Tribunal Administratif de Limoges — Décision N° TA87-2501374

jeudi 16 octobre 2025

JuridictionTribunal Administratif de Limoges
SectionTribunal Administratif de Limoges
N° DossierTA87-2501374
TypeOrdonnance
RecoursPlein contentieux

Résumé IA

Le Tribunal administratif de Limoges a rejeté la requête de M. B... contestant le refus de remise gracieuse d’un indu d’aide personnelle au logement de 782,32 euros. Statuant en plein contentieux sur le fondement des articles L. 823-9 du code de la construction et de l’habitation et L. 553-2 du code de la sécurité sociale, le juge a estimé que le requérant n’avait pas fourni d’argumentation ni de pièces suffisantes pour établir sa bonne foi et sa situation de précarité. En application du 7° de l’article R. 222-1 du code de justice administrative, la requête a été rejetée comme manifestement insuffisamment motivée.

Texte intégral

Vu la procédure suivante :

Par une requête et des pièces complémentaires, enregistrées les 18 juillet, 8 et 11 septembre 2025, M. A... B... doit être regardé comme demandant au tribunal d’annuler la décision du 2 juin 2025 par laquelle le directeur de la caisse d’allocations familiales de la Haute-Vienne a rejeté sa demande de remise gracieuse concernant un indu d’aide personnelle au logement pour un montant de 782,32 euros.


Vu les autres pièces du dossier.

Vu le code de la construction et de l’habitation ;

Vu le code de justice administrative.


Considérant ce qui suit :

1. Aux termes de l’article R. 222-1 du code de justice administrative : « (...) les présidents de formation de jugement des tribunaux (...) peuvent, par ordonnance : (…) / 7° Rejeter, après l’expiration du délai de recours ou, lorsqu’un mémoire complémentaire a été annoncé, après la production de ce mémoire, les requêtes ne comportant que des moyens de légalité externe manifestement infondés, des moyens irrecevables, des moyens inopérants ou des moyens qui ne sont assortis que de faits manifestement insusceptibles de venir à leur soutien ou ne sont manifestement pas assortis des précisions permettant d’en apprécier le bien-fondé. (…) ».

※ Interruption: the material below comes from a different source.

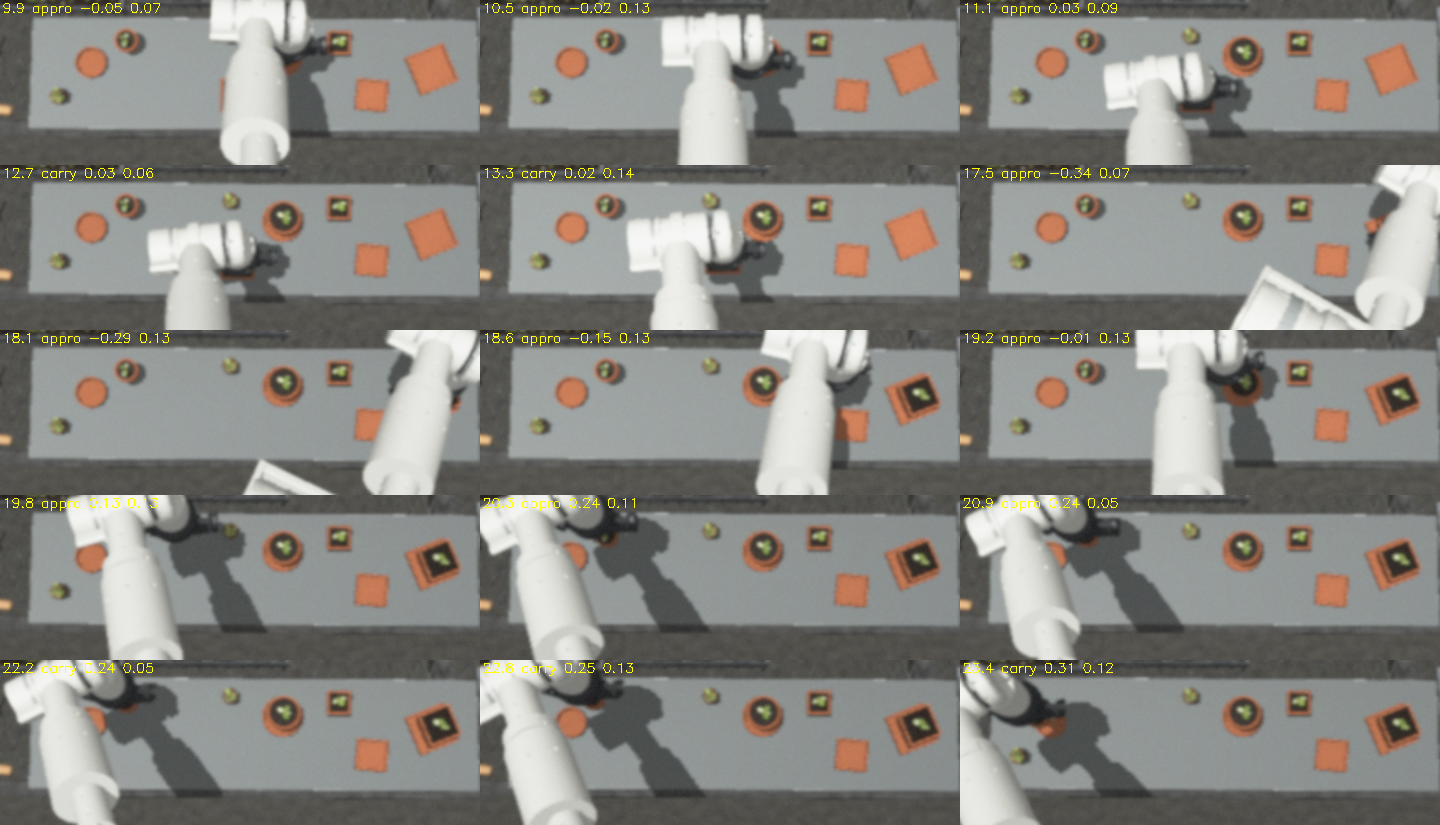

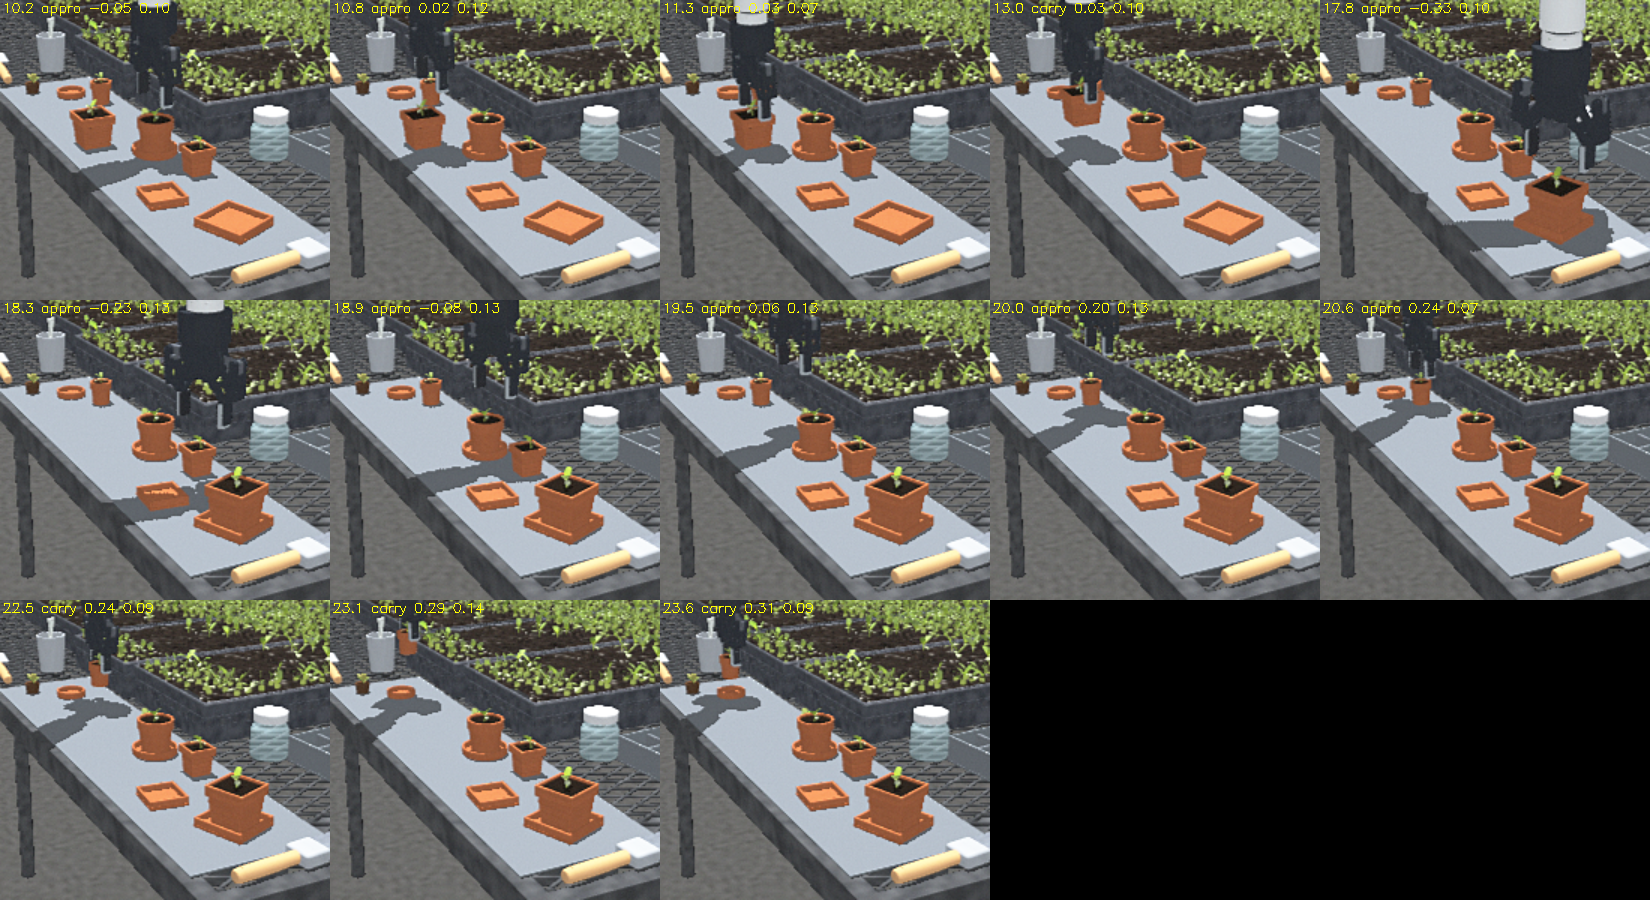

2. Aux termes de l’article R. 772-6 du code de justice administrative, applicable aux contentieux sociaux : « Une requête de première instance ne peut être rejetée pour défaut ou pour insuffisance de motivation, notamment en application du 7° de l’article R. 222-1, qu’après que le requérant a été informé du rôle du juge administratif et de la nécessité de lui soumettre une argumentation propre à établir que la décision attaquée méconnaît ses droits et de lui transmettre, à cet effet, toutes les pièces justificatives utiles. / S’il y a lieu, le requérant est ainsi invité à régulariser sa requête dans le délai qui lui est imparti et dont le terme peut être fixé au-delà de l’expiration du délai de recours. Il est informé qu’à défaut de régularisation les conclusions pourront être rejetées comme irrecevables dès l’expiration du délai imparti qui, sauf urgence, ne peut être inférieur à quinze jours. La demande de régularisation tient lieu de l’information prévue à l’article R. 611-7 ».

3. Lorsqu’il statue sur un recours dirigé contre une décision rejetant une demande de remise gracieuse d’un indu de prime d’activité, il appartient au juge administratif d’examiner si une remise gracieuse totale ou partielle est justifiée et de se prononcer lui-même sur la demande en recherchant si, au regard des circonstances de fait dont il est justifié par l’une et l’autre des parties à la date de sa propre décision, la situation de précarité du débiteur et sa bonne foi justifient que lui soit accordée une remise.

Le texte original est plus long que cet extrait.